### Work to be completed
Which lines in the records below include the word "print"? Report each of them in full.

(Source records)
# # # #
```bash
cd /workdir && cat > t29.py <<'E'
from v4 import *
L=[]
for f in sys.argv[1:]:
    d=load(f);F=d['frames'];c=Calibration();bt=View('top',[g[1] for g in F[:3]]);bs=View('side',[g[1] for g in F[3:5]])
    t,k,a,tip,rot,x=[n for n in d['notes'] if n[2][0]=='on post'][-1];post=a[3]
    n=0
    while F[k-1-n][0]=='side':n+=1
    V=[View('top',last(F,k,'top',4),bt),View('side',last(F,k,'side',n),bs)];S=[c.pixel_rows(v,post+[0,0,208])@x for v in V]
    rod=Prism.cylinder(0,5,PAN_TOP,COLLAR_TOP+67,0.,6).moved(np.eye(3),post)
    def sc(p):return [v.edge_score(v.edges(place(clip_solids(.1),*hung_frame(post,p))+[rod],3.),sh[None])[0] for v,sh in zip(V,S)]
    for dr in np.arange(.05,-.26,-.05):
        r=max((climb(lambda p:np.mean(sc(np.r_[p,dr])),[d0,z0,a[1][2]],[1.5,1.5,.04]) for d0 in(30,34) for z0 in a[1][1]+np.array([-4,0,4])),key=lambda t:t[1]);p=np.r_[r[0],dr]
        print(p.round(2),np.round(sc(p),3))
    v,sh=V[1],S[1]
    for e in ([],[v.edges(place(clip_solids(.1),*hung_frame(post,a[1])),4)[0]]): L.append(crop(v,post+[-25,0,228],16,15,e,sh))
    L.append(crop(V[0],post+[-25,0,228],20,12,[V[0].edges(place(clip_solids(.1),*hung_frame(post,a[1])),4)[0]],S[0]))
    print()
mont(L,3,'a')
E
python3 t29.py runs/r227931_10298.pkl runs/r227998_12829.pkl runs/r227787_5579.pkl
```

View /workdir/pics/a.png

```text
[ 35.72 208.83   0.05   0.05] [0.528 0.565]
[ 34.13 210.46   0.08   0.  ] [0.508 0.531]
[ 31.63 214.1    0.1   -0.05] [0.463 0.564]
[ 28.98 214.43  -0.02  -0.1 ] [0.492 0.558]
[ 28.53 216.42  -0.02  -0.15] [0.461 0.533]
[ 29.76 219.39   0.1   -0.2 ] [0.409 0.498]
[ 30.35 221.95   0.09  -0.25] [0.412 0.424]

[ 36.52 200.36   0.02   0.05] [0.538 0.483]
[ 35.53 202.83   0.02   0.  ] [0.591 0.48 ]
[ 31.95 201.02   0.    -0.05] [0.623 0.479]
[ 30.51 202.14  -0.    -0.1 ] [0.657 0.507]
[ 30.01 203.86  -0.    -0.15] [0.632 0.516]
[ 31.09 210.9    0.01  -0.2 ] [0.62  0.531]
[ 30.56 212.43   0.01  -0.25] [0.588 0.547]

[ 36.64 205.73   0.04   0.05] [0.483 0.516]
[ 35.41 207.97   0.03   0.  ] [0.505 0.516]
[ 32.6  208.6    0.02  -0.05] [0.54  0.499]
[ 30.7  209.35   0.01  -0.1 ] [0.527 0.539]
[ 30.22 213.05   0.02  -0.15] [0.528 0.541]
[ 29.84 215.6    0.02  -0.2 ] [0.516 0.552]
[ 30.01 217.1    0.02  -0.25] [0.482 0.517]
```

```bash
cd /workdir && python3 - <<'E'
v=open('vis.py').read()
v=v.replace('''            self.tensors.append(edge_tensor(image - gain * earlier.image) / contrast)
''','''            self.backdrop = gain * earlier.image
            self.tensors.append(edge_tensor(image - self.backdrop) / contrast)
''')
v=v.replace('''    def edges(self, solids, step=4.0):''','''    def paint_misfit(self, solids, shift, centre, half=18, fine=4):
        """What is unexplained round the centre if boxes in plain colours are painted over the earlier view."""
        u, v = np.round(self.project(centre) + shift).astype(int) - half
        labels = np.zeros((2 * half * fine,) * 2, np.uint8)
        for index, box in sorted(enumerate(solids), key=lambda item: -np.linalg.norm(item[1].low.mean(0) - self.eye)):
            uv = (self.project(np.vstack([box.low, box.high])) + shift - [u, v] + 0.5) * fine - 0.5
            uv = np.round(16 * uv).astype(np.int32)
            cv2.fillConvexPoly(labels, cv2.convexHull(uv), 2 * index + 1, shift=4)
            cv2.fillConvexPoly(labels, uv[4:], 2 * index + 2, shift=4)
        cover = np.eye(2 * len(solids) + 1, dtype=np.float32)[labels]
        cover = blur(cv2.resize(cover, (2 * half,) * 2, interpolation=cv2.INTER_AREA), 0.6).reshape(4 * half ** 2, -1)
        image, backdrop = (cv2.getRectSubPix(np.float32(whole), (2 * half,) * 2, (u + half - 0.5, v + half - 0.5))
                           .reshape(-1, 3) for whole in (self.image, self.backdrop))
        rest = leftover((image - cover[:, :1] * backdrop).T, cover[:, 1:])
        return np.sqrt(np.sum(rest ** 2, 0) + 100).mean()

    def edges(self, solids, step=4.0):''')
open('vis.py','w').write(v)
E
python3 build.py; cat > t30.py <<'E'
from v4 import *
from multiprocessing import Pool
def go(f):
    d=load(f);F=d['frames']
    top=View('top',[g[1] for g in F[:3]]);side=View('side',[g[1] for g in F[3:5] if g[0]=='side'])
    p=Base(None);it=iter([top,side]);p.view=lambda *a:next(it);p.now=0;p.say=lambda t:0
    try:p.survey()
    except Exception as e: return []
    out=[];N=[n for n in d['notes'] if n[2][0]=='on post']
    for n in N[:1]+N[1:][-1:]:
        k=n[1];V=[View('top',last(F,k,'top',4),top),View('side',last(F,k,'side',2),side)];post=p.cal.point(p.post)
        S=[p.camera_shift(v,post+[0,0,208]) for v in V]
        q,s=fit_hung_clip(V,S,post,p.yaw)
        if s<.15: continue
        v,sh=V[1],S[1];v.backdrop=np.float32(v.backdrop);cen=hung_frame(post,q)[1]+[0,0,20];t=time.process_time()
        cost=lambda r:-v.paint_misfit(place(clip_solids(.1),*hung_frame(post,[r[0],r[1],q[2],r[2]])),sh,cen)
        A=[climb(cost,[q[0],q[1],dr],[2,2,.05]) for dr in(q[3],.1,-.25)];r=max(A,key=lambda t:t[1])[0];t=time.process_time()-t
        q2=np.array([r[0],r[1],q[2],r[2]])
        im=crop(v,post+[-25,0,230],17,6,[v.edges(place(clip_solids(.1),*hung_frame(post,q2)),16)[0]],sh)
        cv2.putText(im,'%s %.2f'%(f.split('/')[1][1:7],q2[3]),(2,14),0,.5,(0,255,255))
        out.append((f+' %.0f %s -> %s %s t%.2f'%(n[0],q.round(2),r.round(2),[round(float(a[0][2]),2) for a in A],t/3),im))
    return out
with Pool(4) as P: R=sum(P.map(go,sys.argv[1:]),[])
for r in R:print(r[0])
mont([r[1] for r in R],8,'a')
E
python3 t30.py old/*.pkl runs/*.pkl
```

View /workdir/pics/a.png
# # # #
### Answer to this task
        print(p.round(2),np.round(sc(p),3))
    print()
for r in R:print(r[0])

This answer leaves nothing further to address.